Medan – Tiga kasus pidana di sejumlah daerah dihentikan penuntutan perkaranya oleh Kejaksaan Tinggi Sumatera Utara (Kejatisu) dengan menggunakan pendekatan Restorative Justice atau Keadilan Restoratif (RJ/KR).
Tiga kasus pidana tersebut yakni dari Kejaksaan Negeri (Kejari) Belawan, Kejari Serdang Bedagai (Sergai), dan Kejari Asahan.
Hal itu diungkapkan Kepala Seksi Penerangan Hukum (Kasi Penkum) Kejatisu, Yos Arnold Tarigan SH MH, dalam keterangan resmi kepada sejumlah media di Medan, Kamis, 13 April 2023.

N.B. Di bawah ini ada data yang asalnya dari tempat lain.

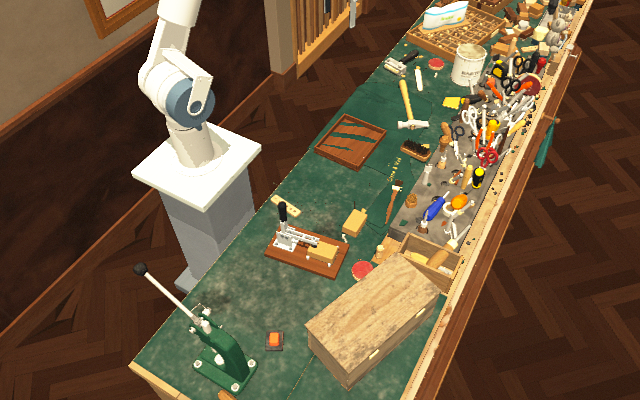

Kata dia, proses RJ itu diawali sebelumnya dengan ekspos ke Jaksa Agung Muda Pidana Umum (JAM Pidum) Kejagung RI Fadil Zumhana.

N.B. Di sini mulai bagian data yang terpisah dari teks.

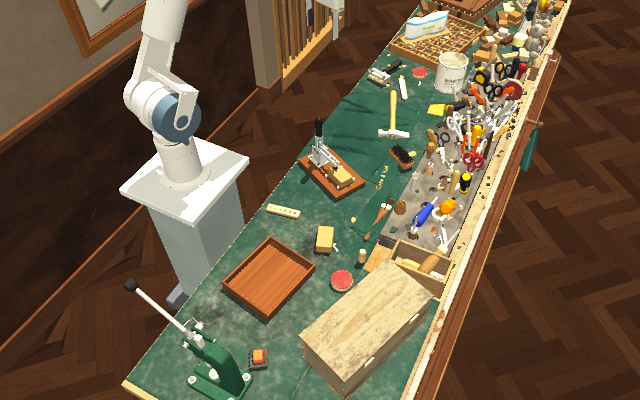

Saat itu, kata Yos, JAM Pidum didampingi oleh Direktur Tindak Pidana terhadap Orang dan Harta Benda (Direktur TP Oharda) pada Jampidum Kejaksaan Agung RI, Agnes Triani SH MH, beserta jajaran.
“Proses restorative justice dilakukan pada hari Rabu 12 April 2023 lalu,” ujar Yos.
Kemudian, kata Yos, ekspos perkara dilakukan di ruang vicon Lantai 2 Kantor Kejati Sumut Jalan AH Nasution.
Proses itu dilakukan oleh Kajati Sumut Idianto, SH MH, didampingi Wakajati Joko Purwanto SH MH, Aspidum Luhur Istighfar SH MH, Kabag TU dan para Kasi
Yos yang mewakili Kajatisu Idianto SH MH menyebutkan, perkara yang dihentikan penuntutannya dengan pendekatan keadilan restoratif adalah dari Kejari Belawan atas nama tersangka Muhammad Yunus Zulkarnain.
Yos bilang tersangka melanggar pasal pertama 310 ayat 3 undang-undang (UU) Nomor 22 tahun 2009 tentang Lalu Lintas dan Angkutan Jalan.
Atau, kedua, pasal 310 ayat 2 UU No. 22 Tahun 2009 ttg Lalu lintas dan Angkutan Jalan.
Kemudian, dari Kejari Sergai atas nama tersangka Gelpin Simanjuntak alias Gelpin yang melanggar pasal 80 ayat 2 jo Pasal 76c UU RI No. 35 tahun 2014 tentang Perubahan kedua atas UU No. 23 tahun 2002 tentang Perlindungan Anak
Perkaran ketiga, kata Yos, dari Kejari Asahan atas nama tersangka Warseno alias Seno yang melanggar pasal 363 ayat 1 ke-4 KUHPidana atau Pasal 107 huruf dan UU RI Nomor 30 tentang perkebunan Jo Pasal 55 KUHP.
“Tersangka ini ‘terpaksa’ mencuri sawit karena butuh biaya untuk persalinan isterinya,” kata Yos A Tarigan.
Adapun alasan dan pertimbangan dilakukannya penghentian penuntutan dengan penerapan restorative jusctice, lanjut Yos A Tarigan, berpedoman pada Peraturan Jaksa Agung Nomor 15 tahun 2020.
Yaitu, tersangka baru pertama kali melakukan tindak pidana, ancaman hukuman di bawah 5 tahun penjara.
Lalu, adanya perdamaian antara tersangka dengan korban dan direspons positif oleh keluarga.
Lebih lanjut mantan Kasi Pidsus Kejari Deli Serdang ini menyampaikan bahwa antara tersangka dan korban ada kesepakatan berdamai.
Kata Yos, tersangka menyesali perbuatannya serta berjanji tidak akan mengulangi perbuatannya lagi.
Ia katakan, proses pelaksanaan perdamaian juga disaksikan oleh keluarga, tokoh masyarakat, dan tokoh agama, serta difasilitasi oleh Kajari, dan jaksa yang menangani perkaranya.
Ia menyebutkan, penghentian penuntutan dengan pendekatan keadilan restoratif ini membuka ruang yang sah menurut hukum bagi pelaku dan korban.
“Khususnya secara bersama merumuskan penyelesaian permasalahan guna dilakukannya pemulihan keadaan ke keadaan semula,” kata Yos Arnold Tarigan.